The world’s rich nations must help vaccinate the poorest nations or else they will face a continual cycle of economic shocks and restrictions in the face of new variants, the OECD’s chief economist has said.
Laurence Boone told Sky News that the Omicron variant could cause the OECD (Organisation for Economic Co-operation and Development) to downgrade its outlook for economic growth and inflation, but it is too early to say what damage it could cause.
She said that the variant was a reminder that for the richest countries – a group represented by the OECD – funding vaccinations in the developing world would cost only a fraction of their outlay in the past 18 months yet would bring immeasurable benefits.
“As long as the global population is not vaccinated, this type of variant can come in and bring restrictions,” she said.
“We G20 countries have spent about $10trn to support our economies in the pandemic – it costs $50bn to bring vaccines to the entire population.
“As long as the world stays as it is, what we’re going to see is countries which are going to have to shut down their economies or will have to close their borders and all the disruption of production chain across the globe.”
Her comments came as she unveiled the OECD’s latest set of economic forecasts.
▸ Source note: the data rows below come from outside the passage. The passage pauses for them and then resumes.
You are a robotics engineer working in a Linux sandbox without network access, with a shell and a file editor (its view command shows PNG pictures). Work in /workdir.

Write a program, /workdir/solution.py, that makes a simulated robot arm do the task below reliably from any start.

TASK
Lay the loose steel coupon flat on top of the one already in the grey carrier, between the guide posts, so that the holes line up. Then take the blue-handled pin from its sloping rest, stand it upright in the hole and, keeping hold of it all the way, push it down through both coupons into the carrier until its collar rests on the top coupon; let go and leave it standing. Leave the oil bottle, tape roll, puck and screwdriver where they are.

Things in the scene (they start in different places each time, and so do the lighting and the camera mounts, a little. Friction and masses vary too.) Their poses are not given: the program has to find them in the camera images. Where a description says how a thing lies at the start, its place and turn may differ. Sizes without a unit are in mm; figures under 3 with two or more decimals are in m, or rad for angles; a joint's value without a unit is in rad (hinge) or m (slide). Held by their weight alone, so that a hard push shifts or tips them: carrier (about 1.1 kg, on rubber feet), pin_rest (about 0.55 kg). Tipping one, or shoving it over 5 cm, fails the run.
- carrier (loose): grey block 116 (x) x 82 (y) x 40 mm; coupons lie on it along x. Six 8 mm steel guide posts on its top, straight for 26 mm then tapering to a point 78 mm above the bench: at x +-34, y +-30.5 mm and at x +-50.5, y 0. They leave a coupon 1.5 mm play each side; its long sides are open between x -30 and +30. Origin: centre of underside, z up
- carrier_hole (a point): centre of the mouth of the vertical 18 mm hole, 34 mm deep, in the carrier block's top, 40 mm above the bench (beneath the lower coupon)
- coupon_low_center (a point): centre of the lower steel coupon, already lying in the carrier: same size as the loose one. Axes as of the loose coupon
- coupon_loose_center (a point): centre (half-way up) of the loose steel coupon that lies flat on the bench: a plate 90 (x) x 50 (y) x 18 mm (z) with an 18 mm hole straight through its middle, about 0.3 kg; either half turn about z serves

The figures, which were modelled before news broke of the new variant, see upgrades to economic growth – and inflation – for many countries around the world, including the UK.
Britain’s expected growth rate this year, 6.9%, is the strongest of all the G7 leading economies, though it follows the deepest recession among those economies, according to the OECD’s numbers.
The economic outlook warned that while the global recovery was progressing, it had lost some momentum and was becoming increasingly “imbalanced”, with some parts of the world bouncing back quicker than others.
Much of this divergence was correlated with vaccination status, with lower income countries with low levels of vaccinations struggling economically.
The OECD forecast inflation of 4.4% in the US and UK this year.
It said: “Inflation is on everybody’s minds and there is a lot of uncertainty about central banks’ reactions…
“In current circumstances, the best thing central banks can do is to wait for supply tensions to diminish and signal they will act if necessary.
“Should supply constraints persist, while GDP and employment continue to grow briskly and fuel broader price increases, higher inflation pressure could last longer, destabilising people’s expectations.
“That would call for action.”
It comes a day after the Federal Reserve, the US central bank, signalled that inflation could prove less “transitory” than it had previously anticipated.
The Bank of England had been expected to increase interest rates at this month’s monetary policy committee meeting but the economic uncertainty from the onset of the Omicron variant may change that.